Corroborando o presente entendimento, vale colacionar recente julgado deste Eg TJRJ:
"APELAÇÃO. Medidas Protetivas de Urgência. Sentença de improcedência. No dia 24/08/2022, a genitora declarou que seu filho, com 07 anos de idade, contraiu doença viral conhecida como" molusco contagioso "e iniciou tratamento. Contudo, quando a criança está na companhia do genitor, este supostamente não realiza o procedimento adequado, bem como agride verbal e fisicamente a criança para que abandone o tratamento. Os fatos relatados pela genitora não justificam o afastamento da criança do convívio com o pai. Isso porque não há nos autos qualquer elemento indiciário da prática de maus tratos ou lesão corporal contra a criança. O laudo pericial não constatou qualquer lesão na criança relacionada ao contexto de agressão relatado pela genitora. O genitor argumenta que é médico e ministrou medicamento para tratar as feridas da criança. Os documentos juntados aos autos demonstram constantes desavenças entre os adultos, mas que não justificam, ao menos nestes autos, a determinação de afastamento de qualquer deles do convívio com a criança. A conflituosa relação dos genitores é objeto de processo que tramita na Vara de Família, onde eventuais ajustes de comportamentos poderão ser ordenados e acompanhados naquele Juízo. Nesse sentido, foi a conclusão do Estudo Social e Psicológico produzido pela Equipe Técnica. DESPROVIMENTO DO RECURSO."
(0244619-57.2022.8.19.0001 - APELAÇÃO. Des (a). Nome - Julgamento: 15/02/2023 - QUINTA CÂMARA CRIMINAL)
Outrossim, as medidas protetivas exibem natureza essencialmente instrumental, sempre acessórias ao respectivo procedimento penal cognitivo.

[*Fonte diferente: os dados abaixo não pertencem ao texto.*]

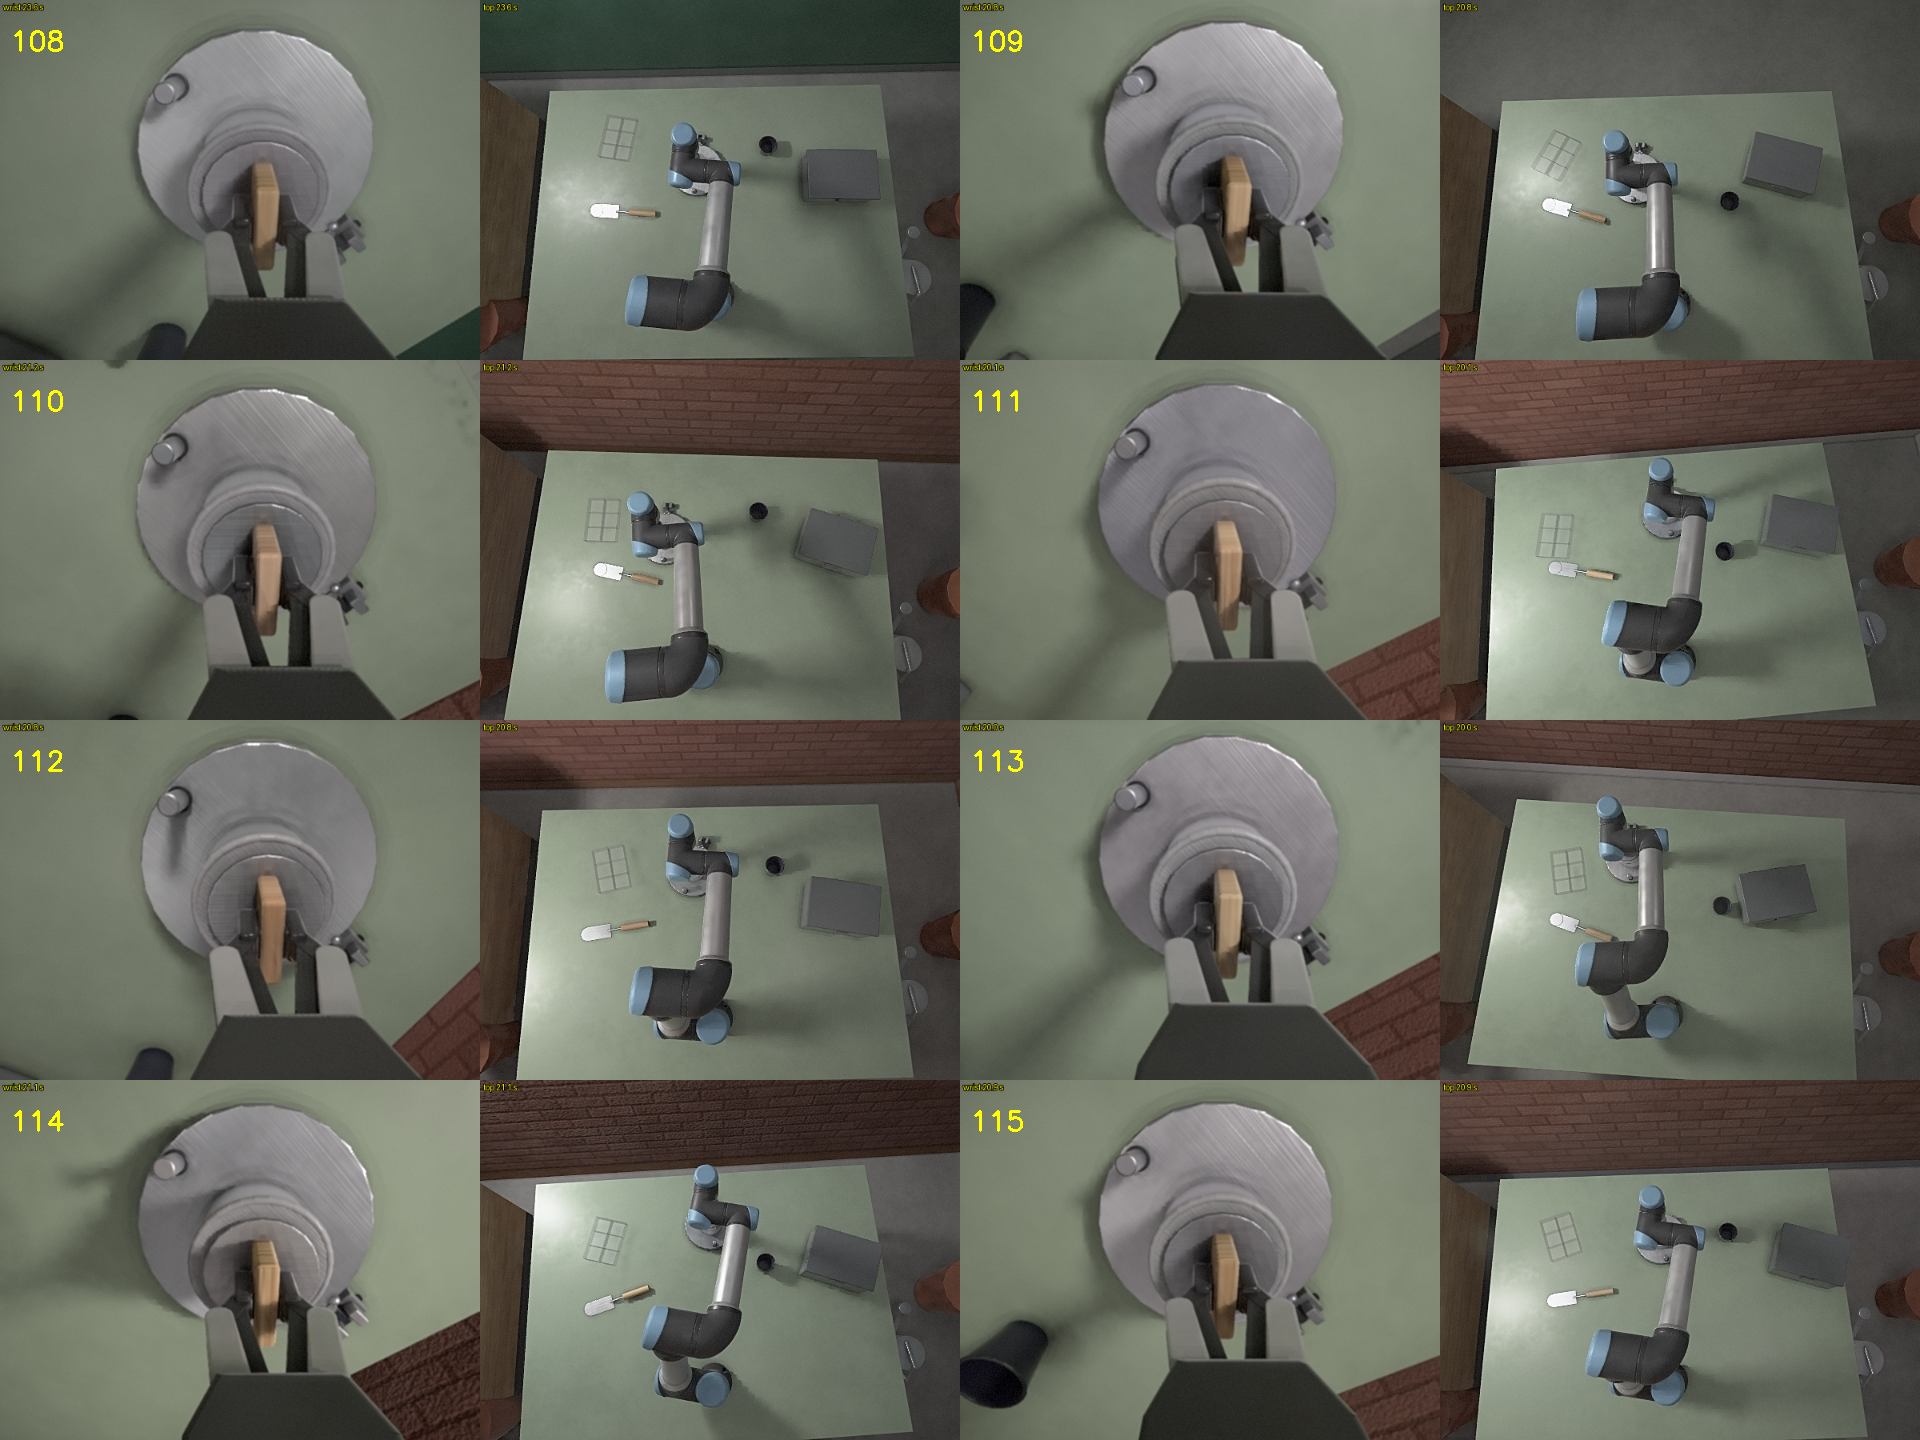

Não há notícia de proposição, na espécie, de qualquer demanda penal pelo MP em face do recorrido relativamente aos fatos que deram ensejo ao pedido de medidas protetivas ou a quaisquer outros.
A tutela jurisdicional de emergência possui natureza excepcional e acessória e não pode ser fixada de forma genérica, gerando instabilidade no ambiente familiar.
No entanto, em que pese não se vislumbre, neste momento, os requisitos legais à aplicação de medida protetivas, entendo que o ilustre magistrado se precipitou ao pôr fim ao processo sem as necessárias cautelas.
Deste modo, encampo o diligente parecer do Ministério Público constante do doc. 22 e entendo necessário o encaminhamento da suposta vítima e do suposto agressor à Nome, visando a elaboração de relatório com elementos que viabilizem melhor aferição de eventual situação de risco que exija a aplicação das cautelares previstas na Lei Henry Borel.
Por fim, seja certificado se há processo em Vara de Família em que seja discutida a guarda e/ou visitação da vítima e, em caso positivo, seja determinada a remessa de cópia do registro de ocorrência e da decisão a ser proferida sobre a medida protetiva, para ciência do Juízo e da Promotora de Justiça em atuação naquele Juízo.
Destarte, mantêm-se a sentença no que tange ao indeferimento das medidas protetivas, sem prejuízo de que venham a ser deferidas se evidenciada nova situação de urgência, diante da constatação da prática de fatos concretos de violência que gerem algum risco ao menor, o que será averiguado após o estudo da Nome.
À conta do exposto, voto pelo PARCIAL PROVIMENTO do recurso para prosseguimento da medida cautelar a fim de atender promoção ministerial que propugnou pelo encaminhamento da suposta vítima e do suposto agressor à Nome, visando a elaboração de relatório com elementos que viabilizem melhor aferição de eventual situação de risco comunicada pela mãe do menor para que, então, se possa aplicar ou não as cautelares previstas na Lei Henry Borel.
Rio de Janeiro, 05 de dezembro de 2023.